I’m guessing that most of us have heard the saying, “God won’t give you more than you can handle.” You’ve heard it right? I know I have. I know I’ve said it. Guess what? I think it’s a big fat lie. I think the opposite is true. I think that God very intentionally gives us more than we can handle. He’s been doing it to me quite a bit lately.
I’m still not clear on what is the source of my doctor’s concern with my testing. I’ve had the ultrasounds, the blood work, the biopsy, and MRI and I am still waiting for the outcome. It’s shaken me more than I’ve ever imagined. I’ve worried, not worried, cried, big girled up and cried some more.
A four year with relationship with a young woman I’ve mentored has ended. Abruptly. I’ve cried over that too. I’ve been angry, hurt, disappointed and scared over this too.

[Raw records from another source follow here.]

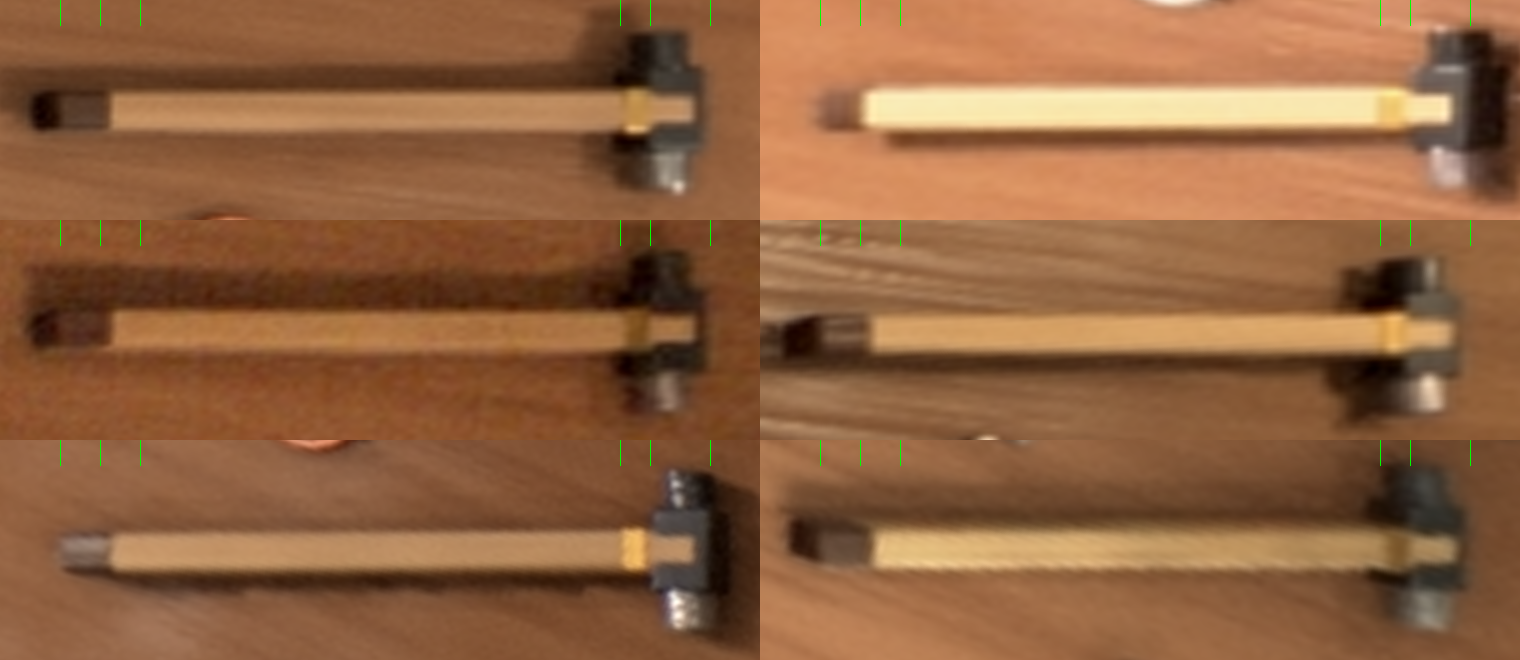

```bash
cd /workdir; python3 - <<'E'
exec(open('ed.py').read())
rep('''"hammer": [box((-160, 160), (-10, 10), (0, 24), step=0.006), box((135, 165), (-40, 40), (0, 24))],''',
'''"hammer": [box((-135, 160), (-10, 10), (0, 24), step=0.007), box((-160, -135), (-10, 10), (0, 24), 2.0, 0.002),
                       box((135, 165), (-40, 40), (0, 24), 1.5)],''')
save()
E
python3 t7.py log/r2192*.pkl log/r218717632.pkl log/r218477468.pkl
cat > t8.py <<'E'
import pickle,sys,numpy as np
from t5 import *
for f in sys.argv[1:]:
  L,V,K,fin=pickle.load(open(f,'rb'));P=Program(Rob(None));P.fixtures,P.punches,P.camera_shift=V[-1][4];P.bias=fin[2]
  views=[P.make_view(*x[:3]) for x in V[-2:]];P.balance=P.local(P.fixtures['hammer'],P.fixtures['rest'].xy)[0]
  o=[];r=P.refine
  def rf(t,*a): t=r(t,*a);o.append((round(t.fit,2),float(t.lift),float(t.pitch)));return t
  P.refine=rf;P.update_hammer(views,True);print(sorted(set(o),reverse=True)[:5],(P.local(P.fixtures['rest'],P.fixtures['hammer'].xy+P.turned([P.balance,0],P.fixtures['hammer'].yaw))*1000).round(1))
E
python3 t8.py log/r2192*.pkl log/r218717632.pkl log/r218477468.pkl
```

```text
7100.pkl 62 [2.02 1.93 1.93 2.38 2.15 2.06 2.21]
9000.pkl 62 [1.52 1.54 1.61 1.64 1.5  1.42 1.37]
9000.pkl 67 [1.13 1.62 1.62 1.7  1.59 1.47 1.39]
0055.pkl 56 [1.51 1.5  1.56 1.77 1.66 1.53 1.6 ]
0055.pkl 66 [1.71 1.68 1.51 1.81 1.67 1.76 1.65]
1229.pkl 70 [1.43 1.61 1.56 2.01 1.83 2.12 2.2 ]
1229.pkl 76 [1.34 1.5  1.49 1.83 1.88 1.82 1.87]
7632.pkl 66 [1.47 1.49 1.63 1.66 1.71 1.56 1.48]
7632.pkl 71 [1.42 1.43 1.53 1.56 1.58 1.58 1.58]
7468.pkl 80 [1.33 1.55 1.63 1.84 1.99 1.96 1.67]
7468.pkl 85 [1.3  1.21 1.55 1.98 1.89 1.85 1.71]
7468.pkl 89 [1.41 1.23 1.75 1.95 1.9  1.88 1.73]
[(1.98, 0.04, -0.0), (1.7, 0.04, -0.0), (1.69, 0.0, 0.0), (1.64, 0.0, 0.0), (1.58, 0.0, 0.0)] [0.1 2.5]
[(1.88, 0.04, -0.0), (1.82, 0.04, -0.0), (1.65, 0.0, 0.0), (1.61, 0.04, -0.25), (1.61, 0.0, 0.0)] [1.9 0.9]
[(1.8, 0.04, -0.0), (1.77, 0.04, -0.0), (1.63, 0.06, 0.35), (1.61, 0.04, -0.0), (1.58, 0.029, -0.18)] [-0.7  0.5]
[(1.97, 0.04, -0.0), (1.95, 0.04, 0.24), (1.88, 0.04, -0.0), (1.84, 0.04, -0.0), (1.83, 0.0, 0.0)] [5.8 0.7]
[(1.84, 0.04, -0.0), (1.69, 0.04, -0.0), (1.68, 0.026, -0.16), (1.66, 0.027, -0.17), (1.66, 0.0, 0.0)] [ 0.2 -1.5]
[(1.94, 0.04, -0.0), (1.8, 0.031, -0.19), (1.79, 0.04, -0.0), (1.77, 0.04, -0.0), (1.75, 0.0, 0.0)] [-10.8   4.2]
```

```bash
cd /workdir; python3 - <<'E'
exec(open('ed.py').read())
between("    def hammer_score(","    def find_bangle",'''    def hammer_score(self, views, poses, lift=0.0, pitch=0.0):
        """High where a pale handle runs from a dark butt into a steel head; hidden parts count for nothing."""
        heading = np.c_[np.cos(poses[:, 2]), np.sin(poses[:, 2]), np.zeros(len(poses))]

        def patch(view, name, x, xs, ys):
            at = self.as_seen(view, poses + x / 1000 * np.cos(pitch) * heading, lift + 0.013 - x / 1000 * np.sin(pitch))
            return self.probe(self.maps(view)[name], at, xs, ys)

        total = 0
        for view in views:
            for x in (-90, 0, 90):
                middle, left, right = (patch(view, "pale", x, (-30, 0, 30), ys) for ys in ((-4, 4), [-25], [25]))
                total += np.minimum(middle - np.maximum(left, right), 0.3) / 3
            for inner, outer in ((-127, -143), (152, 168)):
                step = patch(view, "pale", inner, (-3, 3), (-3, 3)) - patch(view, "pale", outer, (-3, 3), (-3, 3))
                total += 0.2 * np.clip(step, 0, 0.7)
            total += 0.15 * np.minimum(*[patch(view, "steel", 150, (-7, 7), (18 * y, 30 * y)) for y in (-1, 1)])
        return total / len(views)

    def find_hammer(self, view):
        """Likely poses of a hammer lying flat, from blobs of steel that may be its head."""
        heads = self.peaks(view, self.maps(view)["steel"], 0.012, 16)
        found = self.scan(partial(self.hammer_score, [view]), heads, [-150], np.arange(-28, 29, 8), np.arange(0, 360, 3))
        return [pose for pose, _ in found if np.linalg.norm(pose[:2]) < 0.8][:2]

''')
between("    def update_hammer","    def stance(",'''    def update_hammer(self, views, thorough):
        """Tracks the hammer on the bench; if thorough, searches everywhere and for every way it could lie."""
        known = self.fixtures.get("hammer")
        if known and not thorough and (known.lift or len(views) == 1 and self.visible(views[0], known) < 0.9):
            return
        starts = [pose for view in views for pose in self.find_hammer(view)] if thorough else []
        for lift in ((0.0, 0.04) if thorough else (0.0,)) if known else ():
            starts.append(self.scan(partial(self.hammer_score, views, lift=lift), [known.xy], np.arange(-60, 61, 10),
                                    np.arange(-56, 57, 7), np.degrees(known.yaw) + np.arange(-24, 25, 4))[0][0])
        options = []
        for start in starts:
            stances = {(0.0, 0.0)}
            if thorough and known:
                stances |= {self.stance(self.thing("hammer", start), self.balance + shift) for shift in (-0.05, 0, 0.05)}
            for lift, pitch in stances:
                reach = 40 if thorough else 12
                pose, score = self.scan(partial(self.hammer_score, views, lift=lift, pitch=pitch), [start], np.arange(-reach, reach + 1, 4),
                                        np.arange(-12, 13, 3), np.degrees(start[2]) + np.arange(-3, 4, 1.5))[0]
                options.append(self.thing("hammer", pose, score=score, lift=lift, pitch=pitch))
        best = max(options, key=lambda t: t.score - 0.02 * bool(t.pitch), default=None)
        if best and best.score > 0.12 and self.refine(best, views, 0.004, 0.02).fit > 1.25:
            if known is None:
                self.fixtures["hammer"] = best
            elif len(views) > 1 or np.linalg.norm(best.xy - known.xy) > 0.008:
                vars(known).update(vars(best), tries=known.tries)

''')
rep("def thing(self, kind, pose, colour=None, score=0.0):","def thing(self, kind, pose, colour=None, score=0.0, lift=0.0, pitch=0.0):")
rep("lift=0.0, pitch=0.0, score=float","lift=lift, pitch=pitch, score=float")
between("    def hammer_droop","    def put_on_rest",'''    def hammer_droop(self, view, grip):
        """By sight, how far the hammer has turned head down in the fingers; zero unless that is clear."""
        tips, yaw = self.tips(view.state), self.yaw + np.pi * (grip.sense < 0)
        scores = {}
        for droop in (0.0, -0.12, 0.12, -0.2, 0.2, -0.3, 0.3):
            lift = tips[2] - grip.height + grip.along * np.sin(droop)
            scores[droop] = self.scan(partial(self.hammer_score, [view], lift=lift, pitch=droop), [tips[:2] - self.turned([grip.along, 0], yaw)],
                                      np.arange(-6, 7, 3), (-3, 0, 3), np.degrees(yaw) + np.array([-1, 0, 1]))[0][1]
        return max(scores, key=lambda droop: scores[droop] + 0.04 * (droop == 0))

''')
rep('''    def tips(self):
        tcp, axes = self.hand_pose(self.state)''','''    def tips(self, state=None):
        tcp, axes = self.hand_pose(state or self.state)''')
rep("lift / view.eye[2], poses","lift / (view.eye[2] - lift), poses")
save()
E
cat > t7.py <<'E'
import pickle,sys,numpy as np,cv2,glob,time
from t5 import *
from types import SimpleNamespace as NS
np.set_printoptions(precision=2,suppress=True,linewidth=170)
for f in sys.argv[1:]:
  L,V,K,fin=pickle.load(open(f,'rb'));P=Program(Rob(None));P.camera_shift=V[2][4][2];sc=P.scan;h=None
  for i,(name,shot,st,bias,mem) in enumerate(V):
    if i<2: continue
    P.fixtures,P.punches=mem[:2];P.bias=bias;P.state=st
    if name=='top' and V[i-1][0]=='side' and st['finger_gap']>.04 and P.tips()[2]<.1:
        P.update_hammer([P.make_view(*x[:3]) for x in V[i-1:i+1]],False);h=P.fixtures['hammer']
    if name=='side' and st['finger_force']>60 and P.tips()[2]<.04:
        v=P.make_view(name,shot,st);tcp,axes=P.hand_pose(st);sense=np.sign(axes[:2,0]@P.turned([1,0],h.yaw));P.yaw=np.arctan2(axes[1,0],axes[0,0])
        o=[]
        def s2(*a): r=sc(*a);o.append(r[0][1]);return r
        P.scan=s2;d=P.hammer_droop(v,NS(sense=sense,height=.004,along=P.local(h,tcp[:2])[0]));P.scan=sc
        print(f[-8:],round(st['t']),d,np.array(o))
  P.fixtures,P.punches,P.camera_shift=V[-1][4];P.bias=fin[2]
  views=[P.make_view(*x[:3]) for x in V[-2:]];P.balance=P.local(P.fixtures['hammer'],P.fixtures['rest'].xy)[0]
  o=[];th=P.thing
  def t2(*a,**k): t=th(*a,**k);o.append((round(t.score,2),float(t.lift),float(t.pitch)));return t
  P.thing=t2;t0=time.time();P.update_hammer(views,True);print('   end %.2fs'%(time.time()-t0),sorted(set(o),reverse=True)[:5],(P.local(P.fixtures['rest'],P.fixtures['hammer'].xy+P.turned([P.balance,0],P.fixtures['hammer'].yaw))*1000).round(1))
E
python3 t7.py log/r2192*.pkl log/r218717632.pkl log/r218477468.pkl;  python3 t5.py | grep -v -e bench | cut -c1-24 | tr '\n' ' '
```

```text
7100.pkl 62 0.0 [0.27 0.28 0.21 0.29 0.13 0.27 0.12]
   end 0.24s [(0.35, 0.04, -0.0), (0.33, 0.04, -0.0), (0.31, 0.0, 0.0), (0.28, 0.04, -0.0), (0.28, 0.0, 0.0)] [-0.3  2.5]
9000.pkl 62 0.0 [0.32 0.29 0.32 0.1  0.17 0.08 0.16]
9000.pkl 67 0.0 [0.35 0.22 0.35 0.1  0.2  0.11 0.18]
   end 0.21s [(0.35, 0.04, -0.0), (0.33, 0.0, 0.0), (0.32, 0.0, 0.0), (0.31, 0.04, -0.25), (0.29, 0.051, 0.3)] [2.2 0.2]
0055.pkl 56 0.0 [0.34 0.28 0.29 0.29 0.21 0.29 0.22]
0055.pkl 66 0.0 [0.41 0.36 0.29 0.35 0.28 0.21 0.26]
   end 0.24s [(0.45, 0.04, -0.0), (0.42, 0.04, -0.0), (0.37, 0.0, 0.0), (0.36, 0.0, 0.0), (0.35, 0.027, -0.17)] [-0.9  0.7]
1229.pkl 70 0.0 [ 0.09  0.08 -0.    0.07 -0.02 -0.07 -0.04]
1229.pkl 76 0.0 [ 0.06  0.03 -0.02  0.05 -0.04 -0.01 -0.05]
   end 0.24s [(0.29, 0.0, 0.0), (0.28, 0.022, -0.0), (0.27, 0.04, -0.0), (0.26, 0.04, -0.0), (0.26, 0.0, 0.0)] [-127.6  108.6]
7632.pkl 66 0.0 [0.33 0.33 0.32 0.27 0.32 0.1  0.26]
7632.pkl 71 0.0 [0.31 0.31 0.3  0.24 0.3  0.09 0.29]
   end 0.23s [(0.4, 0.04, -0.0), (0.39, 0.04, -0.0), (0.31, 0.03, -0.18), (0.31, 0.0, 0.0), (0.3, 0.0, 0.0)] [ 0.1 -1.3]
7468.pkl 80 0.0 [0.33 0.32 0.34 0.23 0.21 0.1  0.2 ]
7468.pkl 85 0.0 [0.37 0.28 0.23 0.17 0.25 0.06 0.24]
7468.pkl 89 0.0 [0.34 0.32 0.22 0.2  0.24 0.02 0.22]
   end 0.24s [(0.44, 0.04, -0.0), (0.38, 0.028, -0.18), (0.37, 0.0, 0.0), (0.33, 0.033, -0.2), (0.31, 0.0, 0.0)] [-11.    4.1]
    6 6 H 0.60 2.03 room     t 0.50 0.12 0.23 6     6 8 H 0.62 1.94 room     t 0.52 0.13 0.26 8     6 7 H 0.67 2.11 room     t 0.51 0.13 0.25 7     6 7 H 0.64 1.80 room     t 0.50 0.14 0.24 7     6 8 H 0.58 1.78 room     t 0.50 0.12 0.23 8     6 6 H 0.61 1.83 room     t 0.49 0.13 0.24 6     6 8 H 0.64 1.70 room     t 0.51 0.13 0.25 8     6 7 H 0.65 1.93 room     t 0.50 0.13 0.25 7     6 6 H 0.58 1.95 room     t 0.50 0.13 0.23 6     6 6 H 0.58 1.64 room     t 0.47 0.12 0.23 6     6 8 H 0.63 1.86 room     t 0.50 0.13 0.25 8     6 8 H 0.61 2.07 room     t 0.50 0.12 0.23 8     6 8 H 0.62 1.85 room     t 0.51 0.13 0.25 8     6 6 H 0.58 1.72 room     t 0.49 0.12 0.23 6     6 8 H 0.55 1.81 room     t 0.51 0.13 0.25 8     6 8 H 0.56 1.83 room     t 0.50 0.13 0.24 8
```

I’ve had money stolen from my wallet recently. Not tons…but it was money purposed for something important. And it’s lost. No one claims the action and that leaves me feeling poorly,taken advantage of — generally used.
My mentoring organization… I’m not feeling very connected, I’m not feeling included, appreciated and valued. At all. I’ve been feeling that unless I am a squeaky wheel… well, then no news is good news sort of thing. Not good.
There’s some family dynamics that are so utterly big, the possibility to be horribly disruptive and destructive and it’s shaken me literally to my core. I’ve been rattled to the place where the hurt of the heart is real and physically present. I’ve been mad, angry, disappointed, shattered, hurt… and more than anything scared.
The point, is that God does give me more than I can handle, it’s intentional. It’s intentional because he is simply there waiting for me to call out to Him. To take that which I can’t handle alone and help me work through each and every step to some larger purpose.
The outcomes of most of these things… save the theft are still so very up in the air. I’m being called to pray, consider, and wait. The waiting is the hardest part. Having faith that God has my back is hard, even though I know it’s true. God gives you more than you can handle, so you’ll pick up the spiritual phone and call out to the ONE who can move mountains.